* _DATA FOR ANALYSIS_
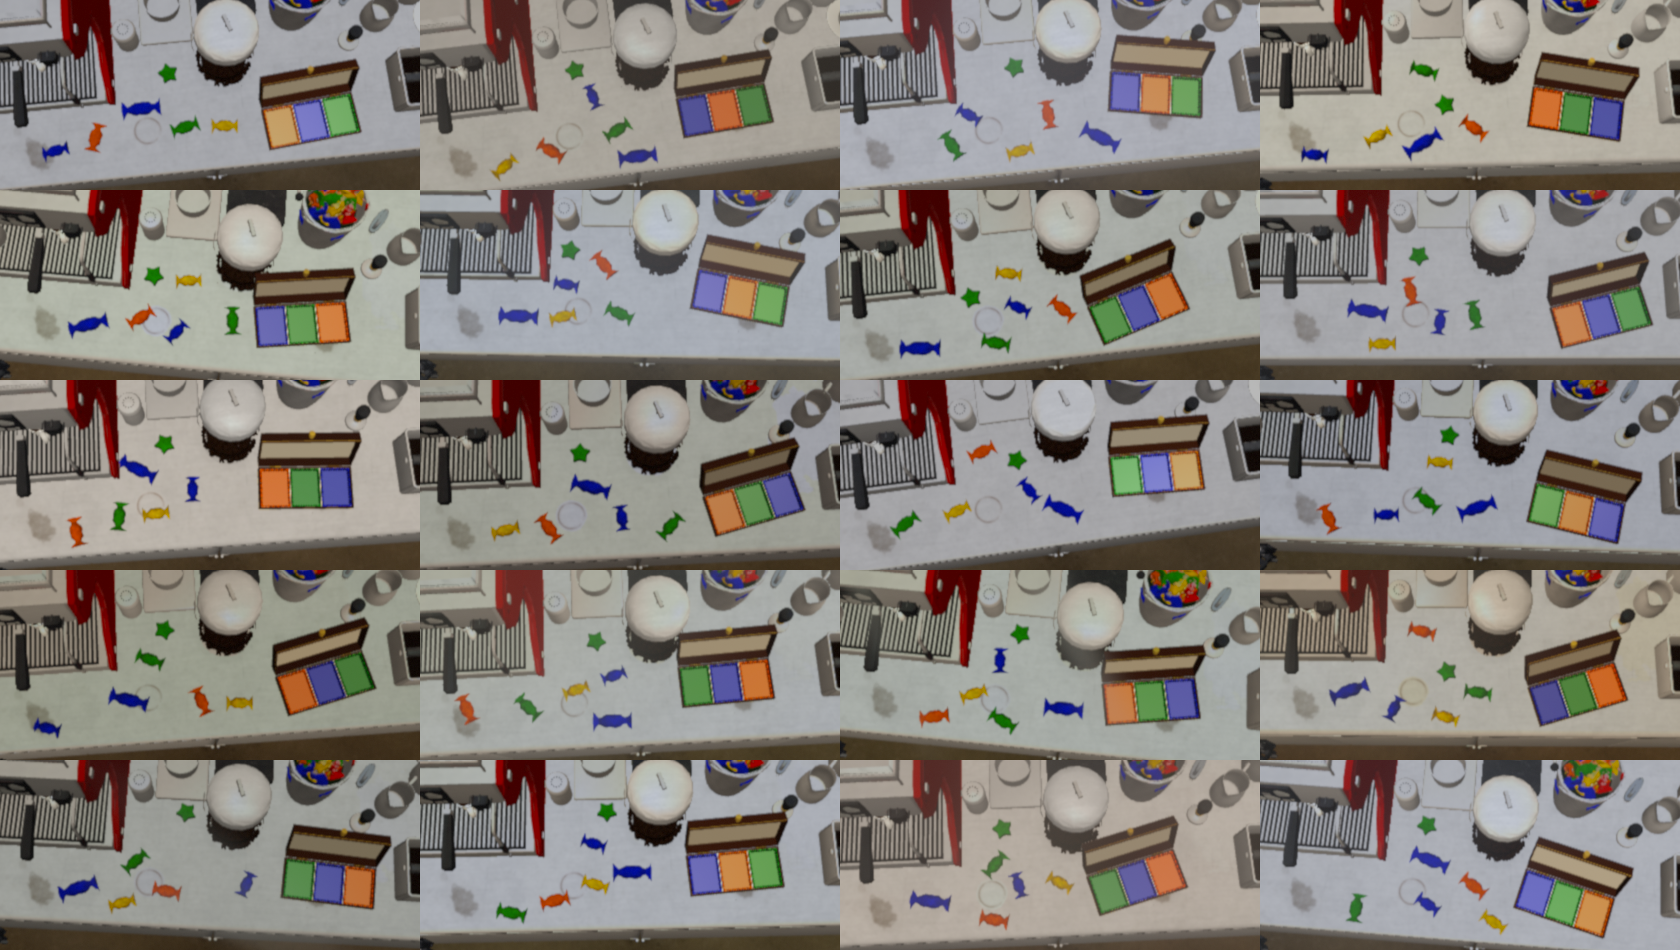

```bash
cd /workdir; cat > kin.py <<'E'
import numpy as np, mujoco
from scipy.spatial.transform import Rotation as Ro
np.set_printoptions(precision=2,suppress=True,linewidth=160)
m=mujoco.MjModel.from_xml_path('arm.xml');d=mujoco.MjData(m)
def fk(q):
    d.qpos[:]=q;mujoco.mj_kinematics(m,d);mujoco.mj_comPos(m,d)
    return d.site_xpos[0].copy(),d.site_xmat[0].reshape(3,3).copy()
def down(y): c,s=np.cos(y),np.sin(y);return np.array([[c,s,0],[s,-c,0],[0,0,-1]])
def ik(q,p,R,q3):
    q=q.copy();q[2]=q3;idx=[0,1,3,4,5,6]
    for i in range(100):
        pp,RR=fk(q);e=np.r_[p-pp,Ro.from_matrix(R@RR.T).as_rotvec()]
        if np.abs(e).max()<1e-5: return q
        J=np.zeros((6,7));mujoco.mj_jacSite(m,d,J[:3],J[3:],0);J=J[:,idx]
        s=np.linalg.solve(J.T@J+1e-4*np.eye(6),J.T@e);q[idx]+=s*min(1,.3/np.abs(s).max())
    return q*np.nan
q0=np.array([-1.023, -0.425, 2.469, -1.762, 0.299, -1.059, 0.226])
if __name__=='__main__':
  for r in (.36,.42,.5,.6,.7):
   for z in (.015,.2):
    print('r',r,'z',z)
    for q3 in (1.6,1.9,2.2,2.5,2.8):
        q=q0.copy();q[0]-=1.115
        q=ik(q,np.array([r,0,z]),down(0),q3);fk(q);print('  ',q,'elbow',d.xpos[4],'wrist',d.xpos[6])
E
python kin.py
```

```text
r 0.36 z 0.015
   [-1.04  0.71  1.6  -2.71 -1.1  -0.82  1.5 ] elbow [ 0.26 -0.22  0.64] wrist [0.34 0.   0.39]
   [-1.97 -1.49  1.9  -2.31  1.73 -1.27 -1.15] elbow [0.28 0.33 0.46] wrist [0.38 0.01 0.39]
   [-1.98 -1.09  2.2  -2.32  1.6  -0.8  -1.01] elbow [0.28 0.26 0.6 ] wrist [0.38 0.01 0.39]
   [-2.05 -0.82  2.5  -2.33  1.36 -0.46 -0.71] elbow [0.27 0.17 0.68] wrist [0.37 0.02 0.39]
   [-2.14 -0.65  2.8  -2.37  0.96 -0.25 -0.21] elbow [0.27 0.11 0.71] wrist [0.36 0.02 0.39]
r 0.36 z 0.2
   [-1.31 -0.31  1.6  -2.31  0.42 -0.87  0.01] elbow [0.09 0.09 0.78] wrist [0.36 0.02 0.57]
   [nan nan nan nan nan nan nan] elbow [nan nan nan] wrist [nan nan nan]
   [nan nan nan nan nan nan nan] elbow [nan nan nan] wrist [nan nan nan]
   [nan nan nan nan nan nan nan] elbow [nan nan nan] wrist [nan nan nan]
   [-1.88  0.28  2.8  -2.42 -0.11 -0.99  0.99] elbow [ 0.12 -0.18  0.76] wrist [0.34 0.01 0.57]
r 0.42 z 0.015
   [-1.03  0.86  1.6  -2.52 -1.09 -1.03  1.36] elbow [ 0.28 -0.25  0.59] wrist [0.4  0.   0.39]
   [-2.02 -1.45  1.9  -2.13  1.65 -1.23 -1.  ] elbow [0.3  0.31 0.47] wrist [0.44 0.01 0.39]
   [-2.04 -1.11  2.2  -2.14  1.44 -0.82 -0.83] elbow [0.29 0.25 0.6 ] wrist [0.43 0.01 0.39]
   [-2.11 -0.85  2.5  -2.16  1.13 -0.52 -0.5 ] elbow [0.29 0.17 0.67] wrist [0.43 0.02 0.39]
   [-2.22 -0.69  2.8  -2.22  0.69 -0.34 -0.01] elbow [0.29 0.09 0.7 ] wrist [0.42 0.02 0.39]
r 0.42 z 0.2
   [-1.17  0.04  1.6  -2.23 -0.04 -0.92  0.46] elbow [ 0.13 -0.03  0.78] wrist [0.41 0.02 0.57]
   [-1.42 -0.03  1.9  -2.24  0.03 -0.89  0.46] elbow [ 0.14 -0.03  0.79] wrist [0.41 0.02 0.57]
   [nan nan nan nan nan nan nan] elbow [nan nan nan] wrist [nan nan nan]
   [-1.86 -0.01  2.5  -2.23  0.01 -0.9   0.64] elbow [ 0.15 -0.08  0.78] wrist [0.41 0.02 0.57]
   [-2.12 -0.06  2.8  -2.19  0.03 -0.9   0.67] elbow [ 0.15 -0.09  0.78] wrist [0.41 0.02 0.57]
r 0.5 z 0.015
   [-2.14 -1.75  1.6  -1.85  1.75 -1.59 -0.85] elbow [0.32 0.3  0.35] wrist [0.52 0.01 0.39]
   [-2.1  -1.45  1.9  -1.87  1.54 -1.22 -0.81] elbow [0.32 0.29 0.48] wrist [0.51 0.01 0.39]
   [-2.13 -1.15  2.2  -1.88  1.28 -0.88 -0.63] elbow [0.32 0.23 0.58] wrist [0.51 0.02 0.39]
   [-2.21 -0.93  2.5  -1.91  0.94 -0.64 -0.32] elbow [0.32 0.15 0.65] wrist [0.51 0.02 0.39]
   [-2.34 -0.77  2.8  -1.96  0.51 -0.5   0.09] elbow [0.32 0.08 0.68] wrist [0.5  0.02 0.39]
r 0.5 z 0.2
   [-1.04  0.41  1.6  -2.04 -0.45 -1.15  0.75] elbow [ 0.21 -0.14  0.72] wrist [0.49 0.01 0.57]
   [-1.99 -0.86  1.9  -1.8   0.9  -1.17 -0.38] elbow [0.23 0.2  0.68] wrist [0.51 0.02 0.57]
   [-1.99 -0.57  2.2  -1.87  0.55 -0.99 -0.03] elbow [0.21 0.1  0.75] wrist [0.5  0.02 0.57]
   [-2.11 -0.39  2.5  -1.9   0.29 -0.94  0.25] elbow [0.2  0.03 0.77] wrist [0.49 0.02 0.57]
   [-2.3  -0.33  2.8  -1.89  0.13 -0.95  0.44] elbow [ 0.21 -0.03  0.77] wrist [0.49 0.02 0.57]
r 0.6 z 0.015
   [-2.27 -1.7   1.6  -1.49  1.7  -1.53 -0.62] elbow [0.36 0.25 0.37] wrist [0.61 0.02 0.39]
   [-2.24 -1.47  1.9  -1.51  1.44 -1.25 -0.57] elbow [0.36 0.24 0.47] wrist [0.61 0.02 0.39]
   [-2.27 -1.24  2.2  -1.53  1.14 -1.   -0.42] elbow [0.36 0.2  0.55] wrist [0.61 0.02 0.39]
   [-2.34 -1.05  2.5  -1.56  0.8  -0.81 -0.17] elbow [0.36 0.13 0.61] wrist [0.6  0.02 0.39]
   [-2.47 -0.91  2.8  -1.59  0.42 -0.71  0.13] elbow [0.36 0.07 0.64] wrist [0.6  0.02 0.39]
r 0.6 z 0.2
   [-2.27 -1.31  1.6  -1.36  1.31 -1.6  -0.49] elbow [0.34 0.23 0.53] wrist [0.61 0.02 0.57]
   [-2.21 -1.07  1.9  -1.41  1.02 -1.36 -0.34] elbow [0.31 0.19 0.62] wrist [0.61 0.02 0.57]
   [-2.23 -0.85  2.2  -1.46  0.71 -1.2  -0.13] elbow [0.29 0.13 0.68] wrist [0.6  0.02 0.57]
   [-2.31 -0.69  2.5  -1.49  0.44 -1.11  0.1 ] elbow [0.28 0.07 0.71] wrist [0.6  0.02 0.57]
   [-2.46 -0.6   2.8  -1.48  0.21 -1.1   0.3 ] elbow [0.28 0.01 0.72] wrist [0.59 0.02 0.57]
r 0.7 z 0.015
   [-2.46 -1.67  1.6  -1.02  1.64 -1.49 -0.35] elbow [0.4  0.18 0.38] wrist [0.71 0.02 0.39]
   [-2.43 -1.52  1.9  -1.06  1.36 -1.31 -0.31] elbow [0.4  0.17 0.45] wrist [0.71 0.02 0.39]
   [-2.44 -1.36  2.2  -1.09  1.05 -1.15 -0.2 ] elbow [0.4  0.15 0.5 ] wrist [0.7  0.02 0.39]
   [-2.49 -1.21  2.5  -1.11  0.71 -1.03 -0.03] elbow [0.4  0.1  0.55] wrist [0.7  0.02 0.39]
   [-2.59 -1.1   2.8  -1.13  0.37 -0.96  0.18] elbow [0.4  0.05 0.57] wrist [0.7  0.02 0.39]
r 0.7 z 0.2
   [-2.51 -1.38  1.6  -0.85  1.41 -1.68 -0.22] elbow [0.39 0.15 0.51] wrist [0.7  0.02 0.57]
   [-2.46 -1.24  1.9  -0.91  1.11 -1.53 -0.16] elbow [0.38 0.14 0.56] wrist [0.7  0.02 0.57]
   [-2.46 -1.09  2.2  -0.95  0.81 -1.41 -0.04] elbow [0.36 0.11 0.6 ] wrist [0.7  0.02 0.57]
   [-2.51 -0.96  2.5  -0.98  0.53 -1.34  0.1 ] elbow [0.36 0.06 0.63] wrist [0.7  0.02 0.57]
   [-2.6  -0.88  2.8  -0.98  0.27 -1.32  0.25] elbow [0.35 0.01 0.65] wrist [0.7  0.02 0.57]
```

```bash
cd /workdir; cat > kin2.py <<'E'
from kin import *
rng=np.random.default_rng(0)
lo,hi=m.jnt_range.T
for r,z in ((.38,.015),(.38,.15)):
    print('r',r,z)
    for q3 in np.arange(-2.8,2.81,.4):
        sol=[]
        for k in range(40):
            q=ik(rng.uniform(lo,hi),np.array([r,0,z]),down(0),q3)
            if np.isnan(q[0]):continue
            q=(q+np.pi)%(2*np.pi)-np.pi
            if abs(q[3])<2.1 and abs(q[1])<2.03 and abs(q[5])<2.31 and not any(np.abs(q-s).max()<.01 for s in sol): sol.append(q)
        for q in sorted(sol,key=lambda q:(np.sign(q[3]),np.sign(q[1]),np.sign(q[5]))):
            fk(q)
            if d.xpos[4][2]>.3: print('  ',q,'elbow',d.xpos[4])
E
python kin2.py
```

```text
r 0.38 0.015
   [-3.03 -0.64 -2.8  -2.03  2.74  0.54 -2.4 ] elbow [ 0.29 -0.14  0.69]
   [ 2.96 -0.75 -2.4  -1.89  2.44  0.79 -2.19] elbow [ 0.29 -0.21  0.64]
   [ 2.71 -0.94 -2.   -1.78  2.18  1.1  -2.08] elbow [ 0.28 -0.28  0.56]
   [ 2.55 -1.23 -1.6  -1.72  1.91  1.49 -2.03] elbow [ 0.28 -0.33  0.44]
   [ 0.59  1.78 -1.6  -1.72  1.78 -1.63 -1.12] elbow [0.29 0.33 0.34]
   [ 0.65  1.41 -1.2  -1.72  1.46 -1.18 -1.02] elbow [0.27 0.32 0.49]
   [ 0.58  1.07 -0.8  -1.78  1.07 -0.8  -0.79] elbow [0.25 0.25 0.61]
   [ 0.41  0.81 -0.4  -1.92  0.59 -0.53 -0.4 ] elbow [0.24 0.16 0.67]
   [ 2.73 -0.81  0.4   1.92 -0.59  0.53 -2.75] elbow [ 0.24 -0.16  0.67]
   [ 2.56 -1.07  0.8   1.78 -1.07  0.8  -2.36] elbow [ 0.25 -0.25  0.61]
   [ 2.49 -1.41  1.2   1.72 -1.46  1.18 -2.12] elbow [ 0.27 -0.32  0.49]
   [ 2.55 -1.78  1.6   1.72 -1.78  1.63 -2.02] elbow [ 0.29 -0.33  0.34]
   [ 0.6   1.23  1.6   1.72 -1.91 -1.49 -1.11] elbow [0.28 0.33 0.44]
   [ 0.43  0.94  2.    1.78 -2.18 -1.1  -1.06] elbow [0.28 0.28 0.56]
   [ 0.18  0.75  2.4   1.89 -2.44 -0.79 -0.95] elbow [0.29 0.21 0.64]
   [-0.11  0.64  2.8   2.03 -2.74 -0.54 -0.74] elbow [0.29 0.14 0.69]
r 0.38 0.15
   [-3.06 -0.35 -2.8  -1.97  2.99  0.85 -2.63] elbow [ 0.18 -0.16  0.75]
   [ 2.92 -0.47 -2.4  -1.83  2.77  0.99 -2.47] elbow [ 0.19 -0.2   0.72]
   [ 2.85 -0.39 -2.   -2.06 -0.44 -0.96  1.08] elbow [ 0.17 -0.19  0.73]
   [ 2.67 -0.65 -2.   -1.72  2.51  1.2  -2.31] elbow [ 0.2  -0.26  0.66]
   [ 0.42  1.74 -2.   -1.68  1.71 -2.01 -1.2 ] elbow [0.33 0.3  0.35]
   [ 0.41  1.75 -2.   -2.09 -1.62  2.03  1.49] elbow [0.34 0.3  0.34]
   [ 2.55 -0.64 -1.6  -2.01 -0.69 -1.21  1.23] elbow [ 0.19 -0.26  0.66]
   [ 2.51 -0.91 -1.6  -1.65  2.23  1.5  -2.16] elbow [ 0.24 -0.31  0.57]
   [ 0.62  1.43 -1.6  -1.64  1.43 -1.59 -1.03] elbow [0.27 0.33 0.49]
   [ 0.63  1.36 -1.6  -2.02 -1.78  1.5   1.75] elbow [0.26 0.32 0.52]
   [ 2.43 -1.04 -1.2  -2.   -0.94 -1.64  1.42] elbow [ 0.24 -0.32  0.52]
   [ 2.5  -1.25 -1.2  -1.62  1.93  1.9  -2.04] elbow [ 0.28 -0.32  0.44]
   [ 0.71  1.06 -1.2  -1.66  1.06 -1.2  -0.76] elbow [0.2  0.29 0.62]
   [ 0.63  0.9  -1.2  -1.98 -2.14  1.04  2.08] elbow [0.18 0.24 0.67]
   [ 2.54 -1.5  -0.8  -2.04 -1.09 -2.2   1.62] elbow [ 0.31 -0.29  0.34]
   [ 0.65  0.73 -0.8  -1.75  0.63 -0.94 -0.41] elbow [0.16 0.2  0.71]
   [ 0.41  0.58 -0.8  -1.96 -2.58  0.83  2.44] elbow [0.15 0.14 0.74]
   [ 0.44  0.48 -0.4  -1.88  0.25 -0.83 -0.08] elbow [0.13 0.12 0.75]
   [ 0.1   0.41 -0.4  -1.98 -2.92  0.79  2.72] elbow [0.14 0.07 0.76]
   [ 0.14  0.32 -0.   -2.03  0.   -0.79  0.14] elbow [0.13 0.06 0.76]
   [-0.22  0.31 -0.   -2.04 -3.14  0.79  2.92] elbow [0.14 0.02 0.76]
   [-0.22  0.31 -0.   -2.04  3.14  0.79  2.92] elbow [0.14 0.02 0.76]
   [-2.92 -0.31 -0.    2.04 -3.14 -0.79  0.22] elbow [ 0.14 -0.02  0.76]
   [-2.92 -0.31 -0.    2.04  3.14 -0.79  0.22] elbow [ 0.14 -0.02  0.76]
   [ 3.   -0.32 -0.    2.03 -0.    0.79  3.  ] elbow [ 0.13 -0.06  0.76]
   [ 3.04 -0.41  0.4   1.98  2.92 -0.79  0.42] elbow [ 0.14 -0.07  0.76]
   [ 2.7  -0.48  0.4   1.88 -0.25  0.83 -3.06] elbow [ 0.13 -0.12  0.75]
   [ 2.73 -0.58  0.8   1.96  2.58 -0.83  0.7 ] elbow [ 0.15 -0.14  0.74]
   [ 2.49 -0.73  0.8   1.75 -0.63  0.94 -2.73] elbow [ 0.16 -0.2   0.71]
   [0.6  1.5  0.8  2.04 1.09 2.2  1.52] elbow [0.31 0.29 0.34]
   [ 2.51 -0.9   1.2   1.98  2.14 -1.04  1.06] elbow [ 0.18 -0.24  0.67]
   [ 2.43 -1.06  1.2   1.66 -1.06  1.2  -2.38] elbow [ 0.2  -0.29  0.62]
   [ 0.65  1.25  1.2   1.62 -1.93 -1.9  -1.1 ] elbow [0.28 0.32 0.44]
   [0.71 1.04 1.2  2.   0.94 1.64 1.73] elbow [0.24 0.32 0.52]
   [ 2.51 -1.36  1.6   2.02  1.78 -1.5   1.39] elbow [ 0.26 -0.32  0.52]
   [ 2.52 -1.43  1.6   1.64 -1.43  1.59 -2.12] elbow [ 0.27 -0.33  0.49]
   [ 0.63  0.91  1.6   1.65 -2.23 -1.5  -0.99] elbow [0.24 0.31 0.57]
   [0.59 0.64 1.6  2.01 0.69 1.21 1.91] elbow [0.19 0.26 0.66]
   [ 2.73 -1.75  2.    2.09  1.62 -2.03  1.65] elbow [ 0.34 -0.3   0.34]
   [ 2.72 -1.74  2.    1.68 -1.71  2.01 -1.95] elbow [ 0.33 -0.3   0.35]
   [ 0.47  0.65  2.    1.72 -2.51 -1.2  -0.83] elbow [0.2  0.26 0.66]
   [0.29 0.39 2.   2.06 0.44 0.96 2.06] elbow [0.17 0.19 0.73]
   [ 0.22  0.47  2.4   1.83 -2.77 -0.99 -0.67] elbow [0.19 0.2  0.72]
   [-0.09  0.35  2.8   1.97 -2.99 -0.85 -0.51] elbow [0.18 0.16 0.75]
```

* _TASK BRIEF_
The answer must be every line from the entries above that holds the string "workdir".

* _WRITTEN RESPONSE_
cd /workdir; cat > kin.py <<'E'
cd /workdir; cat > kin2.py <<'E'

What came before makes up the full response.